Глаза Диаманта расширяются.

— Что ж, а мое распоряжение — сопроводить ее на прогулку, чтобы она подышала свежим воздухом.

Наконец-то моего лица коснется ветер, я почувствую траву под ногами. Даже не верится.

Диамант обводит рукой окно.

— Иначе зачем нам все эти восхитительные территории? — Он не сводит широко распахнутых глаз с Подбородка. — Всем известна польза от свежего воздуха и прогулок для здоровья душевного и физического. Именно ради этой цели и обустраивали территории лечебницы!

Санитарка откидывает голову назад, так что подбородок растворяется в ее шее.

— Само собой, ее будут сопровождать два смотрителя, — добавляет Диамант. — Уверен, этого вполне достаточно, чтобы соответствовать всем требованиям безопасности.

На его лице мелькает улыбка — секунда, и она уже скрылась.

— Очень хорошо, доктор. — Подбородок явно недовольна. Ее губы сжаты так сильно, что кажется, будто рот стерли с ее лица. Она хватает меня под руку сильнее, чем раньше, и уводит меня обратно. Потом там проступят синяки — красные и фиолетовые в форме ее пальцев, как раз рядом с желтыми, коричневыми и зелеными, старыми, уже почти сошедшими.

— Когда я выйду на прогулку? — спрашиваю я уже после возвращения в комнату.

Она не отвечает.

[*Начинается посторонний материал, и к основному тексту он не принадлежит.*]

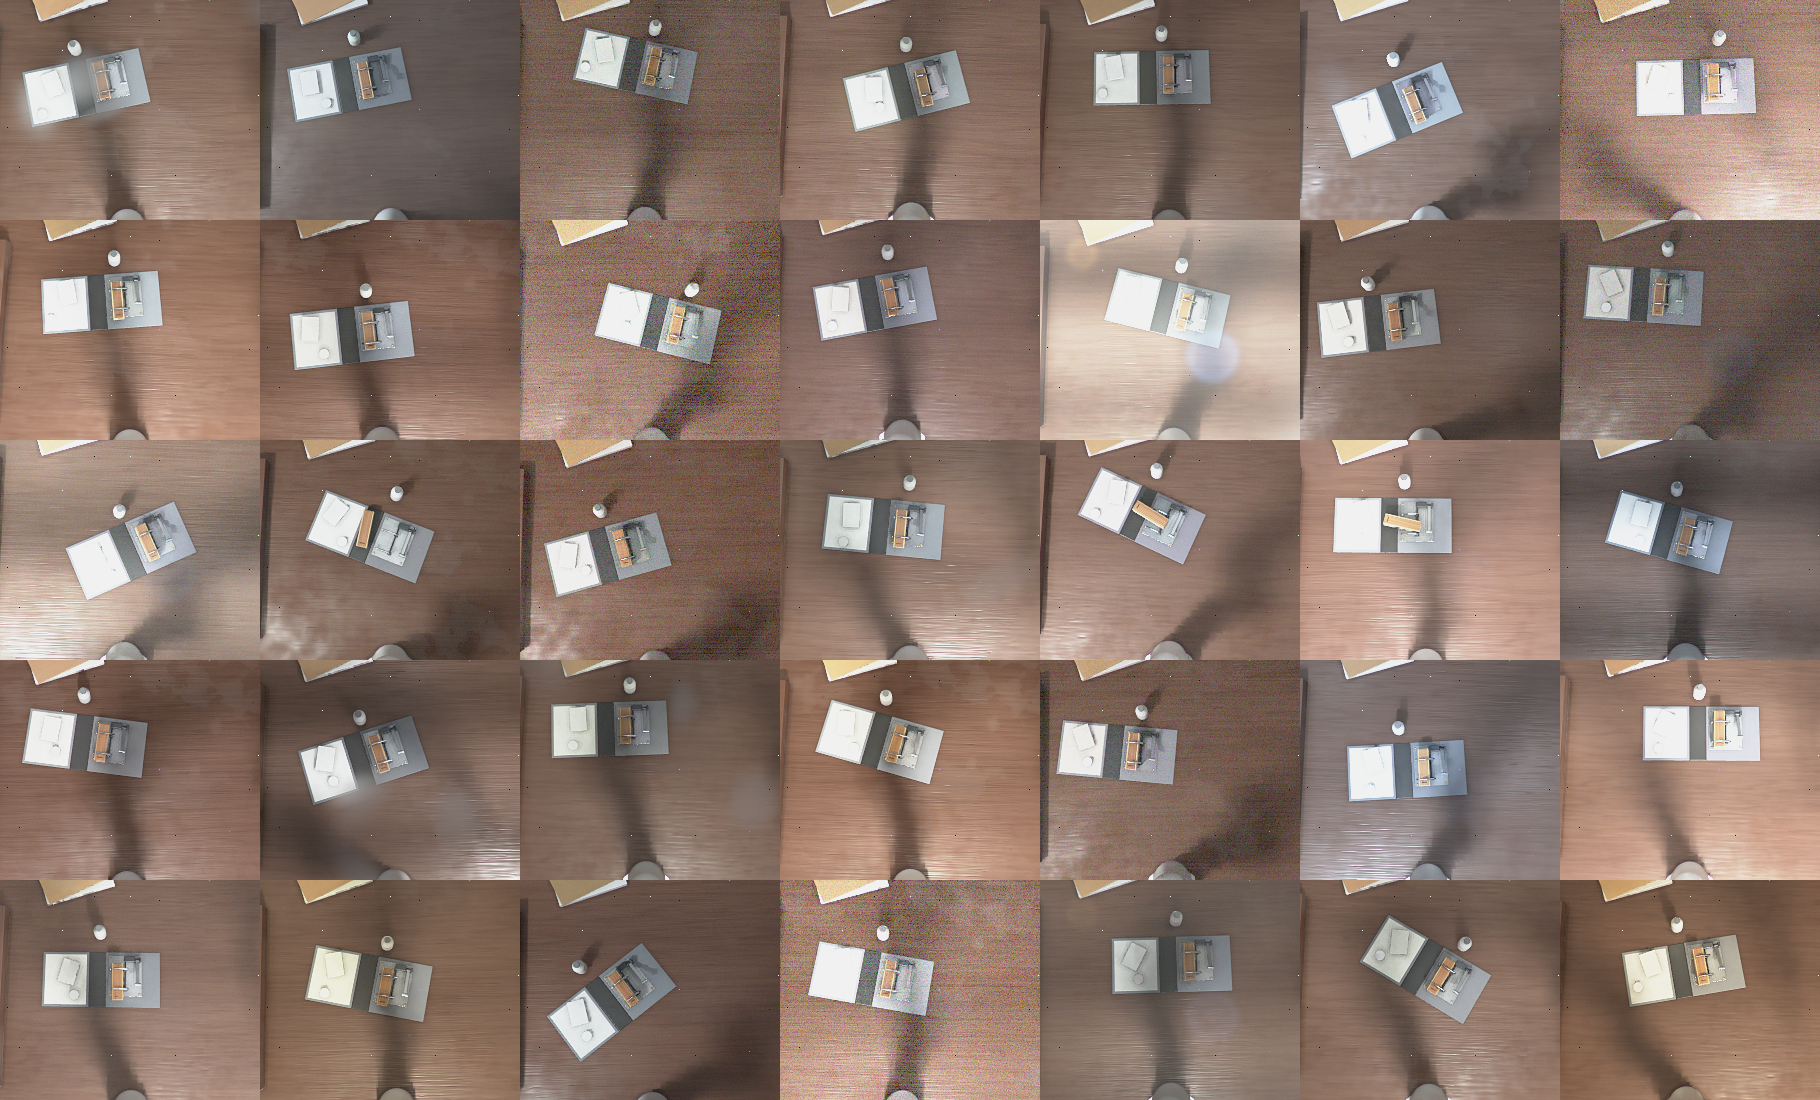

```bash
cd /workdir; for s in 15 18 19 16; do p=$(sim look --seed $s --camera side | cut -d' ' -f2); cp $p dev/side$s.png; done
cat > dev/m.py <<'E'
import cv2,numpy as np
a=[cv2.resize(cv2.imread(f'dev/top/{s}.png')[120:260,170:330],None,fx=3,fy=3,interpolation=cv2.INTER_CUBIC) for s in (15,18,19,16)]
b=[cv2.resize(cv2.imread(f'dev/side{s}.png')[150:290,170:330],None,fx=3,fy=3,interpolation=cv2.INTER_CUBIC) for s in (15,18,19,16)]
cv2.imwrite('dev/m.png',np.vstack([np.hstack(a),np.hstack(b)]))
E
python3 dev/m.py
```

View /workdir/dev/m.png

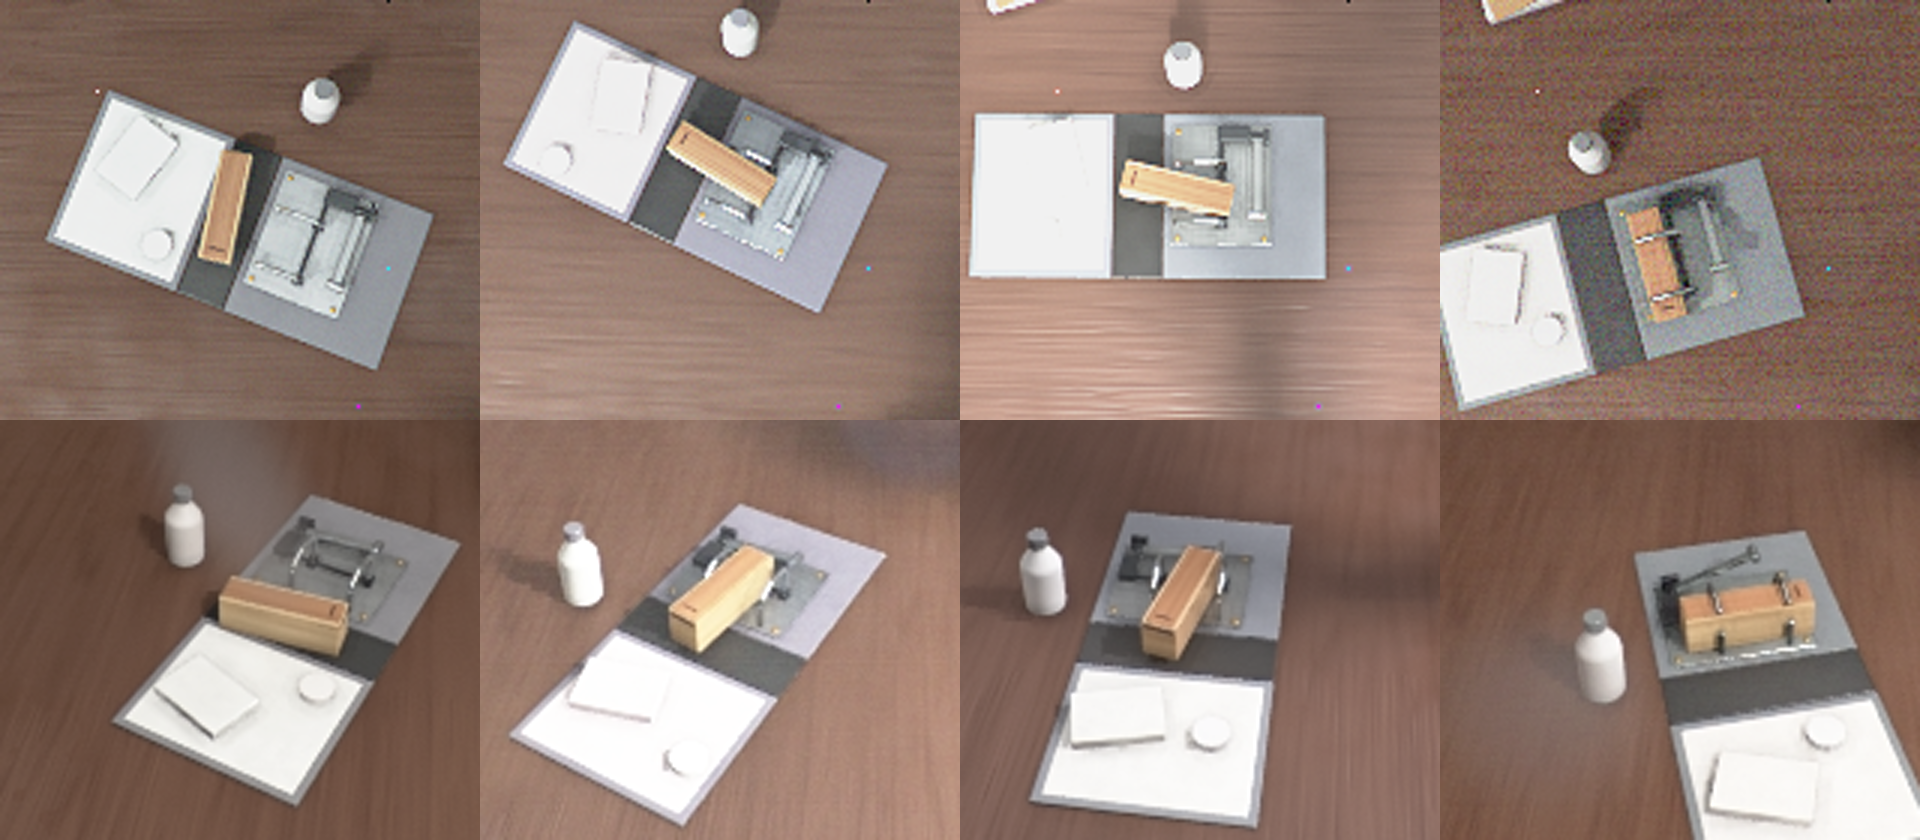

Ее рот все еще напоминает тонко и гневно прочерченную линию, когда она разворачивается, захлопывает дверь и запирает меня.

За столом коричневую книжку точно не спрятать, места совсем нет, но вот под окном, где штукатурка отвалилась и потрескалась, есть щель. Она как раз подойдет.

После полудня я только и делаю, что гляжу в окно и жду. Солнце скрывается за горизонтом, раскрашивая золотом деревья и изгородь. Туман стелется по полям, где прячется река. Они не выпустят меня сейчас, уже слишком поздно, и длинные тени ложатся так густо, что им ничего не стоит укрыть меня.

Слива приносит мне ужин.

— Когда меня выпустят на прогулку? — спрашиваю я.

— На прогулку?

— Туда. — Я указываю на окно, за которым уже легли сумерки, лишив мир всех красок, кроме серой. — Туда, на территорию. Мне обещали прогулку.

— Не сегодня, это точно, — отвечает она. — И ни в какой другой день, насколько мне известно.

— Но я должна. Мне обещали! Диамант так сказал.

— А-а!.. — В ее глазах проскальзывает жалость, а брови складываются домиком. Она испытывает жалость ко мне, и мне этого не вынести. Я разворачиваюсь к окну.

— Доктору Уомаку виднее, он принимает такие решения. — Она легко похлопывает меня по плечу, будто колеблясь.

Разочарование давит на грудь словно булыжник. Диамант солгал. Конечно, удивляться тут нечему, но все же я удивлена. Здесь лгут все, кроме меня.